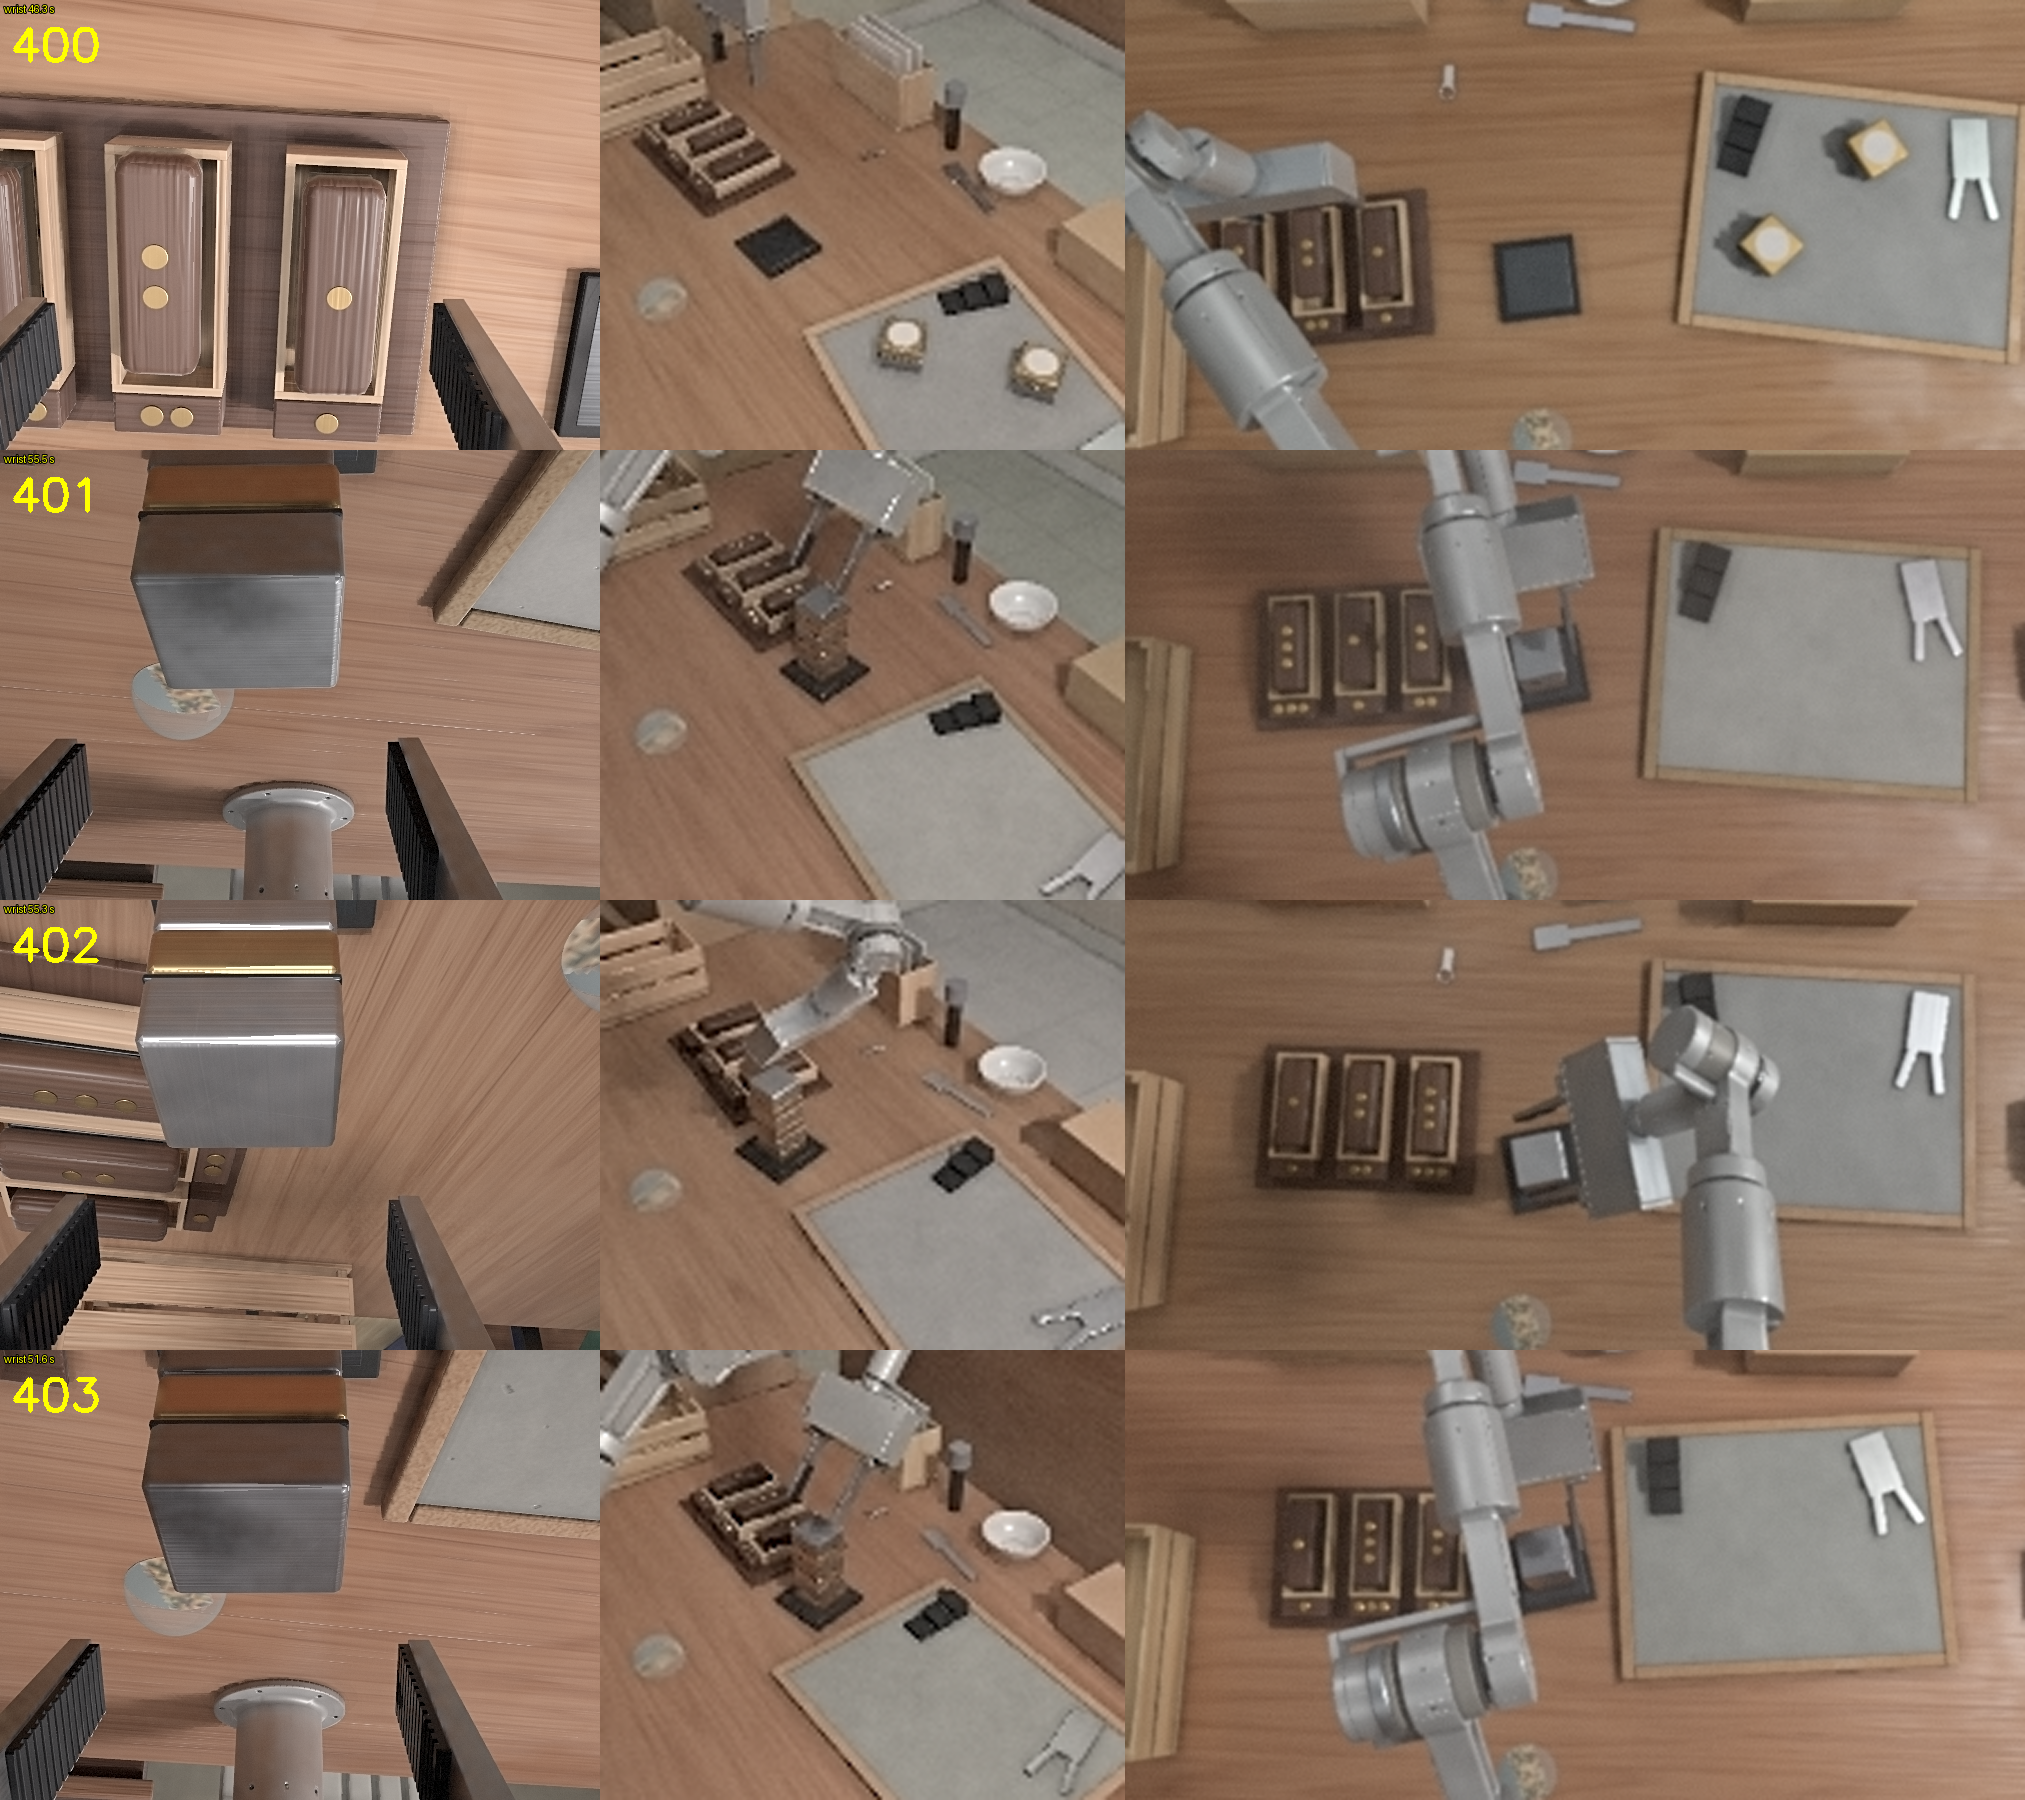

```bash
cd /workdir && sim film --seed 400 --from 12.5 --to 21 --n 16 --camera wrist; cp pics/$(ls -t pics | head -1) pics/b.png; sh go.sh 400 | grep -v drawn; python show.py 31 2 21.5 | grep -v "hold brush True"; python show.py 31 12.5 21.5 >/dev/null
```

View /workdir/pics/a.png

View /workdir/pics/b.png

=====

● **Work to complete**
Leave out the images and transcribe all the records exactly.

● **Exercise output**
```bash
cd /workdir && sim film --seed 400 --from 12.5 --to 21 --n 16 --camera wrist; cp pics/$(ls -t pics | head -1) pics/b.png; sh go.sh 400 | grep -v drawn; python show.py 31 2 21.5 | grep -v "hold brush True"; python show.py 31 12.5 21.5 >/dev/null
```

View /workdir/pics/a.png

View /workdir/pics/b.png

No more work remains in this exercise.